Why Do Drummers Have PlexiglassPosted by Mike Schuck
A drum shield is a tool used by audio engineers to avoid the sound control problem of the drums. This article will discuss why drummers use this and some tips for making your drums sound great.
The easiest way to remove the plexiglass from a drum head is to remove it without using a special tool, or a second hand.
A small screwdriver is sufficient to slide the cover to the side so it can be removed, or use a hot mallet. The plexiglass must be removed as this prevents sound from escaping through the bottom of the shell.
The problem with this approach is that sound can seep from the bottom of the plexiglass up the side of the shell.
This results in reflections and a thin layer of negative-sounding noise around the drum.
An alternative method of removing the plexiglass is to "cut" around it with a piece of wood, thus making it less thin and extending it to the bottom of the drum.
This gives you greater access to sound trapped inside the shell and is quicker than using a special tool.
However, this method has two limitations; firstly, it won't work if the drum is cracked, which will result in a thinner layer of sound loss; and secondly, it may result in damaging the finish.
The second method mentioned is to use a super-thin blade that allows you to slide the plexiglass with the same dexterity and speed as your fingers, so you can cut it with a single stroke.
The blade is thinner than the plexiglass, so there's no added force, and this method avoids damaging the finish.
Sound pressure and vibration
One reason for the extra thick finish of drum shells is to damp the sound so the drum sounds quieter inside the shell.
This is achieved by applying a finish to the top of the shell with a thin film of oil. This increases the thickness of the topmost layer of the shell, creating a "silencer" effect.
The thicker the top layer, the more air is compressed and the sound is muffled, which results in the drum sound sounding less powerful inside the shell.
So there must be a thinner layer of skin closer to the "skeleton" of the drum head, which allows more air to pass through the drum and creates more vibration.
We don't know the exact thickness of the extra layer of skin, but we do know it has a certain form that can be defined.
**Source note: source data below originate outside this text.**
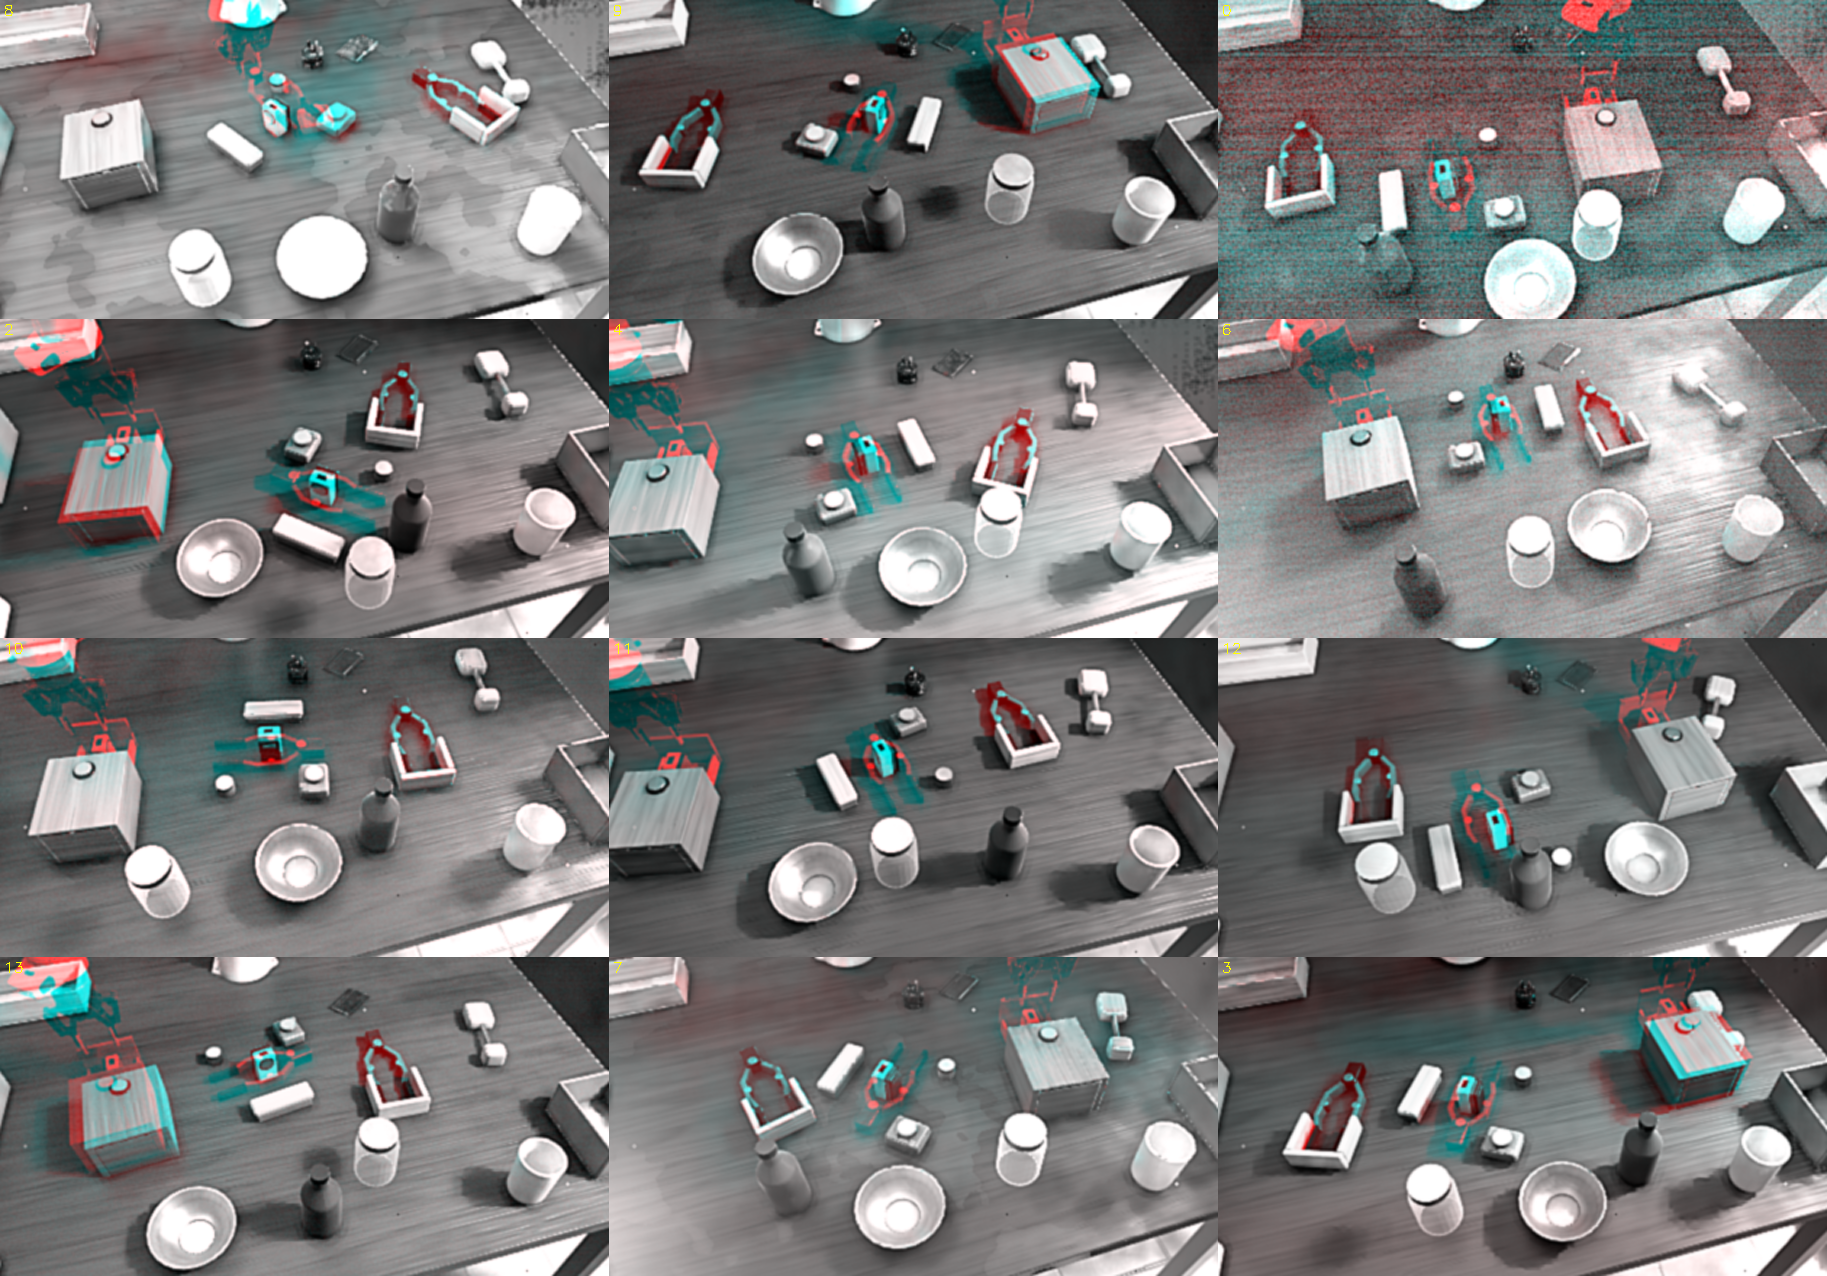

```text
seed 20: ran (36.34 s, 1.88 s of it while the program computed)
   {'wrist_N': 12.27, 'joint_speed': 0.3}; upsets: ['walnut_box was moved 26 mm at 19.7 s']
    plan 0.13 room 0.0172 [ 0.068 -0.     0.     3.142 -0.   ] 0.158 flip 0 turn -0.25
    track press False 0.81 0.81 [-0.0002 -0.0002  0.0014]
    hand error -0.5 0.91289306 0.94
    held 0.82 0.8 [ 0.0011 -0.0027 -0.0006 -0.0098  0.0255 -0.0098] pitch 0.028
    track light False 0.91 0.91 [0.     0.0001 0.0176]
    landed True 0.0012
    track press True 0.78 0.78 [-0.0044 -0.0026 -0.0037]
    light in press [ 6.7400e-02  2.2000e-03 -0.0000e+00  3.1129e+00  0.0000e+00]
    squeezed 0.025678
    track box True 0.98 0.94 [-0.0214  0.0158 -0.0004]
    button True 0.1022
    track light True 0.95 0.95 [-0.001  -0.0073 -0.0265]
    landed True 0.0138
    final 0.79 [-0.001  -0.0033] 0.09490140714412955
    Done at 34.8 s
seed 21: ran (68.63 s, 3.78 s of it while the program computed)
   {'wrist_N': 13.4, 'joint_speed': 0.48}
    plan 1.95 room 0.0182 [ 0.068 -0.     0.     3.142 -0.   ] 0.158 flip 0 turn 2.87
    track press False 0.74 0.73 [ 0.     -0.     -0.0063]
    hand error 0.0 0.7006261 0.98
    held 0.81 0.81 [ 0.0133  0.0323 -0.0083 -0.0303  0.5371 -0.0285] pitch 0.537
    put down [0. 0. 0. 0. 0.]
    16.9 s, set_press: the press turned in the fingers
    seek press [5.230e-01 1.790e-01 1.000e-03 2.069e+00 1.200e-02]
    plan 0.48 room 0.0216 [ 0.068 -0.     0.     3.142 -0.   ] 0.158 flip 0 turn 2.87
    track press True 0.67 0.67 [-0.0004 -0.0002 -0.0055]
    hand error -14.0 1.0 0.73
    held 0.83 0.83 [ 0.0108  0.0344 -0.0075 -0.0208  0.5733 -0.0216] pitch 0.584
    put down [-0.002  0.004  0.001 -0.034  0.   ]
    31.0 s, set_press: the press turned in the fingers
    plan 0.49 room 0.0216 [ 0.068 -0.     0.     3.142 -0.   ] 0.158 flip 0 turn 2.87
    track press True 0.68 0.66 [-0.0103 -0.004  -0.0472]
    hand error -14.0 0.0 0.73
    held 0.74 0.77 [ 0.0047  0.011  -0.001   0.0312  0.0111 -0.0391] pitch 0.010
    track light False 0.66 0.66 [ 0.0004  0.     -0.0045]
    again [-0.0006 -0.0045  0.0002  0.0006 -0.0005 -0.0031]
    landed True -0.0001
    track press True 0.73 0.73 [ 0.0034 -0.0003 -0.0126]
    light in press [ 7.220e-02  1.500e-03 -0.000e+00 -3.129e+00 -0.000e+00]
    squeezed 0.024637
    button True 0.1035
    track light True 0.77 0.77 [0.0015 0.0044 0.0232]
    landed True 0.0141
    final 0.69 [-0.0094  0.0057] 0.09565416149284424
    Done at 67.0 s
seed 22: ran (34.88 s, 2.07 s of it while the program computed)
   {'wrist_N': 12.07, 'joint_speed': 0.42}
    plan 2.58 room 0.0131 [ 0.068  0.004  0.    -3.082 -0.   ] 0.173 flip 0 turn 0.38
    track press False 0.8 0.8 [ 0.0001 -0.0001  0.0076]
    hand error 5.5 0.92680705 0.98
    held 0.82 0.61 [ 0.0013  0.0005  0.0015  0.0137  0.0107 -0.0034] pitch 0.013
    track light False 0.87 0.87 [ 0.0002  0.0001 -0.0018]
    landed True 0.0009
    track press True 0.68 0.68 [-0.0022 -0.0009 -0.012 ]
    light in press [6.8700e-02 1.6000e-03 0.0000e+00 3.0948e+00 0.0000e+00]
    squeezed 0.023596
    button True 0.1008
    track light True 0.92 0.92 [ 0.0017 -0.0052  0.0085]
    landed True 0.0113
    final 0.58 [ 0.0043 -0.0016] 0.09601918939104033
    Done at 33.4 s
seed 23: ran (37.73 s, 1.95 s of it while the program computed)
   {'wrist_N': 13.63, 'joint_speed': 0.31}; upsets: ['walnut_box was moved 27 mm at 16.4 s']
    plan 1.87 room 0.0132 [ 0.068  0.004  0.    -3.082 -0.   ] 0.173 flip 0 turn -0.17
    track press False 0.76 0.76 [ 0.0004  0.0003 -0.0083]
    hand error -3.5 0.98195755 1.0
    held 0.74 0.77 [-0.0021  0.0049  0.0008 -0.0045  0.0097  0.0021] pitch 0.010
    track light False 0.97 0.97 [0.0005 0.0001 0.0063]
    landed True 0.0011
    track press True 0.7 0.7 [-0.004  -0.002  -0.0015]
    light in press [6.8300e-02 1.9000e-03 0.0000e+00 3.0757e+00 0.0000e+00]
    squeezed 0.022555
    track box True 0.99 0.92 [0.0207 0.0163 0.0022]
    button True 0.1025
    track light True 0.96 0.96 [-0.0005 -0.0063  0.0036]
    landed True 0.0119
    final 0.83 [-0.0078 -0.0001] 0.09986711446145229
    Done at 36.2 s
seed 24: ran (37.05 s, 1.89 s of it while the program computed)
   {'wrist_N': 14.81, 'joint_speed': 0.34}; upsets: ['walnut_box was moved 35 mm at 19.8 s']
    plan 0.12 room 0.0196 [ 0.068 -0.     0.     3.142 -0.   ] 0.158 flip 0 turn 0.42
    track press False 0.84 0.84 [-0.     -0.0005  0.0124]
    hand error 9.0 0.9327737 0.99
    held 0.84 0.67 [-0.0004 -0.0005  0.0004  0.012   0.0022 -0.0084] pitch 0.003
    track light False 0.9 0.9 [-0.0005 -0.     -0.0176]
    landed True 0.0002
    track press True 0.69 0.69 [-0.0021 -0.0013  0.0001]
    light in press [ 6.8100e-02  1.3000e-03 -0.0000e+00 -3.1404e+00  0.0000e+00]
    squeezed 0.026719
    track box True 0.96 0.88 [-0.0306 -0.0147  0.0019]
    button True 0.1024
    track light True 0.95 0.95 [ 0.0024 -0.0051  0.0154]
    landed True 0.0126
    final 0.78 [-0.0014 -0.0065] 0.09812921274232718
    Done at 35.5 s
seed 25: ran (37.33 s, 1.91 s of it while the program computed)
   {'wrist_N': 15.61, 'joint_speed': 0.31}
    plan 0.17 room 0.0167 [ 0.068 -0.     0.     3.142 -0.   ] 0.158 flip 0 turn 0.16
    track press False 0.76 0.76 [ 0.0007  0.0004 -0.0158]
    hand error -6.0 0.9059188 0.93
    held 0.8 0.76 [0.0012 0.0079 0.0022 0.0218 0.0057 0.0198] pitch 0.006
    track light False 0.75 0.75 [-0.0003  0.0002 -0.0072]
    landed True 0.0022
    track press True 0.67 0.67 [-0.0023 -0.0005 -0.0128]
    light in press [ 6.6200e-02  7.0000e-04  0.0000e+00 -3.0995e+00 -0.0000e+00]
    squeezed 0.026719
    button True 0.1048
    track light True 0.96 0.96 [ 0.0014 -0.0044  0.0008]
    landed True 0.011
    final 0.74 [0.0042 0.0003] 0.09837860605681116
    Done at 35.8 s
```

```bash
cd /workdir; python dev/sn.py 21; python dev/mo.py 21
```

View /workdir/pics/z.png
These finger-width-thick layers of skin are known as drum skins and are painted on with paintbrushes or applied with thin pencils.
It's best to do a thin layer of thin, even paint over the skin to establish the thickness of the layer closest to the drum surface.
When the drum is taken apart, the top layer of skin should be removed as well. This gives a small sample of the thickness of the skin, and it's easier to evaluate this accurately with a microscope.
The plexiglass itself, however, will usually require several thin coats of oil or epoxy to protect it from the corrosive chemicals in the drill and turntable.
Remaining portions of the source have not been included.